The last two days we discussed (8:30-430) rationale for treatment, statistics showing drastic improvement or elimination of PTSD symptoms and structure of the intervention.
Today and tomorrow we watched videos of actual sessions (signed release of clients in video to use for training-no names) to help us understand how to administer the treatment.
One thing about watching the videos of sessions is that we as participants are privy to the terrible trauma a few people have experienced to be able to help many people move out of the terrible trap that is PTSD. I am happy to do this to help others; interestingly enough while understanding information yesterday, I realized -holy shit- I have trauma I haven’t taken care of. It would be good if I did this intervention/therapy myself and can also share with my clients the benefit of this work.
I got a referral from my boss to see someone trained in this PE and hopefully I can begin soon.
Yesterday after sharing my thoughts with my husband I slept well. I have some relief already I think.
I’ll share more of my journey as time goes on in the hopes that others can find peace as I do.
A rainy Saturday. Riding my bike six miles in new bike shorts my son/daughter in law gave me. And because I can… I’m snuggled in a blanket watching Thor:The Dark World. It’s a self care Saturday.
I’ve had a weird experience lately, I’ll cal it the shopping blues.
I went to Marshall’s, JCPenney, Target, and Old Navy and only found one blouse that I really liked. I got the one at OldNavy but sheesh am I depressed?? Really only find one thing to buy?
Granted I didn’t hit H&M or Ann Taylor but not a ton of time as I had an eye appointment yesterday after I got off work. Maybe I wasn’t really putting my whole effort into the experience?
Sometimes that happens to me and I think maybe I’m overwhelmed with work and need to watch some movies, go for a walk, get my toe nails done, play with grandkids, chat with friends, more movies, sleep in, garden, (maybe do my laundry and clean- not necessarily) -that’s my plan of self care and I think I’ll be back online shopping in no time 😜
I thought I would give an update to my week- it’s been a full week!

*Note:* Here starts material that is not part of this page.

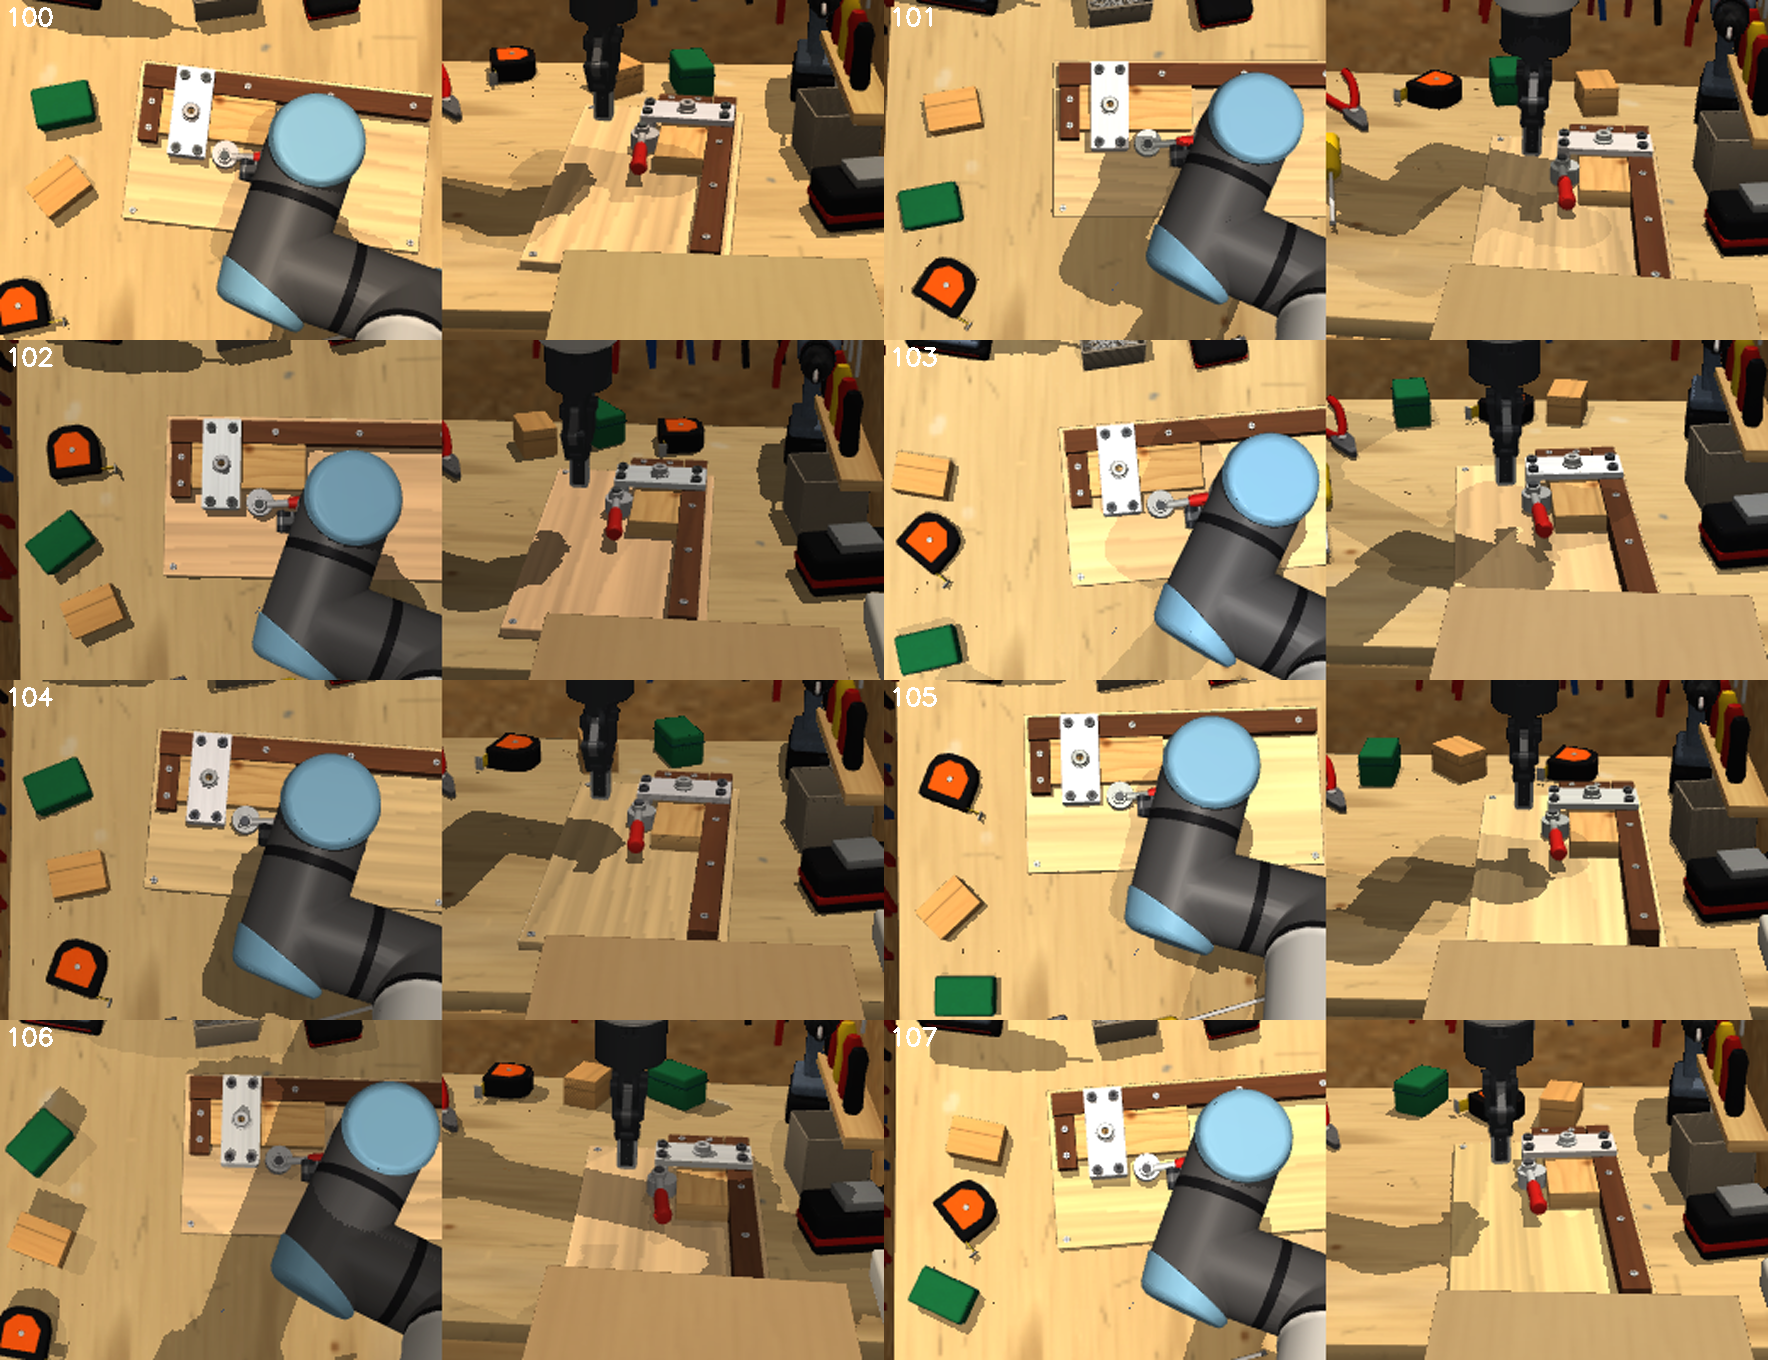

My employer is paying for me to travel to (city- undetailed as it would give info about my client) and visit my client’s memorial service which is really nice that they are willing to take care of this for me.
I have a couple of worries I will share:
1. I am an introvert and the only person I know is (dead)- I’m trying to be respectful but I don’t know another way to phrase it (at the same time I think my client would see this as a humorous situation)
2. I’ve never visited (certain city) other than the airport – and will be driving myself around- I hope I don’t get lost
3. I have to get up at 2 am for my flight- I might be tired – I will for sure need food (where can I find gluten free food in (city?) to help address fatigue
So I’ve googled all the places I need to drive and looked at the maps of all the locations. I also noticed several shopping locations which look like fun (my return flight is later so I might have an hour or two to explore). You all know I excel at shopping!
I do love to travel and discover new locales and I think discovering a new place and shopping (#self care) might distract me from being sad or overwhelmed on this trip. I’ll let you know what happens!